Home GRASP GRASP/China Why South Korean companies, entertainers are getting cold shoulder in China

Why South Korean companies, entertainers are getting cold shoulder in China


Ever since Seoul agreed last year to host a US missile defense system, South Korean pop stars, musicians and companies have felt a distinct chill in China.
This week, China took aim at Lotte, a South Korean conglomerate that owns the golf course on which the THAAD system will be located. China sees THAAD as a severe threat to its security interests, but South Korea and US see it a key to defending against potential threats from North Korea.
China’s official news agency, Xinhua, in a fiercely worded commentary Sunday, said the Lotte board would “hurt the Chinese people” and the “consequences could be severe” if it goes ahead and finalizes a land-swap deal.
“Lotte stands to lose Chinese customers and the Chinese market. That would be a very large slice out of their business pie,” said the commentary, which did not carry a byline.
Lotte, which has also faced a tax investigation in China, is not alone in facing Beijing’s wrath.

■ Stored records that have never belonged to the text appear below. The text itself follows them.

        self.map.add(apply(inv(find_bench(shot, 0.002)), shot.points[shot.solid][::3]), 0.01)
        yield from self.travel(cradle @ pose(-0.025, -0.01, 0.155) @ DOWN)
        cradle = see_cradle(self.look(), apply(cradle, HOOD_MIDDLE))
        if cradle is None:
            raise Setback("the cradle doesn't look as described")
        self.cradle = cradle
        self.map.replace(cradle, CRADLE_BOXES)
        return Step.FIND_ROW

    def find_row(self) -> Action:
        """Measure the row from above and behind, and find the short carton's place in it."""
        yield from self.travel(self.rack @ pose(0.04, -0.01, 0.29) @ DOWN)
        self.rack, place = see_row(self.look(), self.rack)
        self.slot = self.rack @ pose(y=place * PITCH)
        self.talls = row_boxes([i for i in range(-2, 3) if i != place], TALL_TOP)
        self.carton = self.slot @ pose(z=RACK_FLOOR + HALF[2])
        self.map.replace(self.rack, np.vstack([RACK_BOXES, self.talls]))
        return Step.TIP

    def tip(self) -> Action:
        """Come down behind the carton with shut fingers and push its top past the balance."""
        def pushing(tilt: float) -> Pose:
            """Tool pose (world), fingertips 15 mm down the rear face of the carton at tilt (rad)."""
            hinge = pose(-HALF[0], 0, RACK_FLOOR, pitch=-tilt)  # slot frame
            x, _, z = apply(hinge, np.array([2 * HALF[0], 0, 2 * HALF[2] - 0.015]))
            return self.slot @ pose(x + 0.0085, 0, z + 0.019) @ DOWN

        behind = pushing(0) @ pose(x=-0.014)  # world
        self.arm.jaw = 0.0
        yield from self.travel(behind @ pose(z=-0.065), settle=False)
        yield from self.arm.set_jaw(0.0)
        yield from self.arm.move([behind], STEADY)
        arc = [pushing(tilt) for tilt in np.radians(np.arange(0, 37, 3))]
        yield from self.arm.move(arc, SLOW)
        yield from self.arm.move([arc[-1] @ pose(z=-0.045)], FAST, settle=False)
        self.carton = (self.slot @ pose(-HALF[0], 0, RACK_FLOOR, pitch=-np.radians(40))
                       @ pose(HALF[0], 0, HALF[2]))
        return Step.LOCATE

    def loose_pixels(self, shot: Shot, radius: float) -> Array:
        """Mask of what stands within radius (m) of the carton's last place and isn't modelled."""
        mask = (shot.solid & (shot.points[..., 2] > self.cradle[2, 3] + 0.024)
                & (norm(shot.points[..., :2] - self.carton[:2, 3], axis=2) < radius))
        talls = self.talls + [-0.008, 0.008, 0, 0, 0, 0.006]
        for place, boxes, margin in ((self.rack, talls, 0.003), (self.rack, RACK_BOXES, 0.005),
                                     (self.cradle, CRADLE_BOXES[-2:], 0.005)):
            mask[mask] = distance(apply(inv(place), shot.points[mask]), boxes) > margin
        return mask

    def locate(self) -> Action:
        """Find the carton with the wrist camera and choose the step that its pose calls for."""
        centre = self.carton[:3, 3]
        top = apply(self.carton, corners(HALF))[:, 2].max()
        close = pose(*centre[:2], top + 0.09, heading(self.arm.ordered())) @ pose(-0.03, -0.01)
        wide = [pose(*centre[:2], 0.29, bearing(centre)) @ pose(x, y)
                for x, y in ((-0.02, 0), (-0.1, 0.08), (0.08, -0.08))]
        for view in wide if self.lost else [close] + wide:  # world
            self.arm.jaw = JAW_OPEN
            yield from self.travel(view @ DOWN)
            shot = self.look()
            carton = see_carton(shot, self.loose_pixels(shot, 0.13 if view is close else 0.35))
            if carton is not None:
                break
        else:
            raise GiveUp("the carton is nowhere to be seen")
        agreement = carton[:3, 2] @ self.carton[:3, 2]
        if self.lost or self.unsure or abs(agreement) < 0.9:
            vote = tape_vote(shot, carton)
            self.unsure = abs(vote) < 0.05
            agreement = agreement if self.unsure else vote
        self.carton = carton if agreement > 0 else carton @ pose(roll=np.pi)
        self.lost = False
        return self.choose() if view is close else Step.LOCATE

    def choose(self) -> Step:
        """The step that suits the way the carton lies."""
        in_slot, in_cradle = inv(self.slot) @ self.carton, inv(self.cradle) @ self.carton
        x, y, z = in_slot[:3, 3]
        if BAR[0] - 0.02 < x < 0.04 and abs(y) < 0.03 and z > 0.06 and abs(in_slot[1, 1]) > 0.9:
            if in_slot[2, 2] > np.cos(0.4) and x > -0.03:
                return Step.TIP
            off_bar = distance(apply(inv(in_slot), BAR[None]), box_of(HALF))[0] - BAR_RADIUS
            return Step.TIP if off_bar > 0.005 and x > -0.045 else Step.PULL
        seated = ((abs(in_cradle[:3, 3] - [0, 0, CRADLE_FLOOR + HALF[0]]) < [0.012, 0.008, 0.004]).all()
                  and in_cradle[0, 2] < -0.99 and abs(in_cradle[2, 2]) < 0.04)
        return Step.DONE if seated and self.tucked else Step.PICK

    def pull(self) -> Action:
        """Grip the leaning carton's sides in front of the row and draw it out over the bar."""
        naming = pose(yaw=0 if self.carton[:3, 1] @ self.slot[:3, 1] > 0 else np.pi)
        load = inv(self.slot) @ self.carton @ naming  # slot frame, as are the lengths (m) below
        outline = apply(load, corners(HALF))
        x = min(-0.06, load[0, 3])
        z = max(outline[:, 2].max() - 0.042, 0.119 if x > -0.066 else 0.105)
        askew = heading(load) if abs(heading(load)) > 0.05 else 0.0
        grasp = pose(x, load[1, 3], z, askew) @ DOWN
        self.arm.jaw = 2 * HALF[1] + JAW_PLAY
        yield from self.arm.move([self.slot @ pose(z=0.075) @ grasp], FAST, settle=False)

South Korea analysts argue that Beijing is using economic retaliation against South Korea to send the country a political message.
“Trade is being used as a punishment to any country that has territorial and other issues with China,” Ingyu Oh, a professor of sociology at Korea University, told CNN.
“China’s message to South Korea is not to align with the US military to a degree that can threaten the security of China,” added Oh.
Performances canceled
In January, two South Korean classical artists, soprano Sumi Jo and pianist Kwun-woo Paik, were denied performance visas. No reason was given.
Sumi Jo said on her Twitter account that her China tour had suddenly been canceled after two years of preparations. It had been China that had initially invited her to perform.
“It’s such a shame that conflict between two countries interferes with the fields of pure art and culture,” said Jo in a veiled tweet.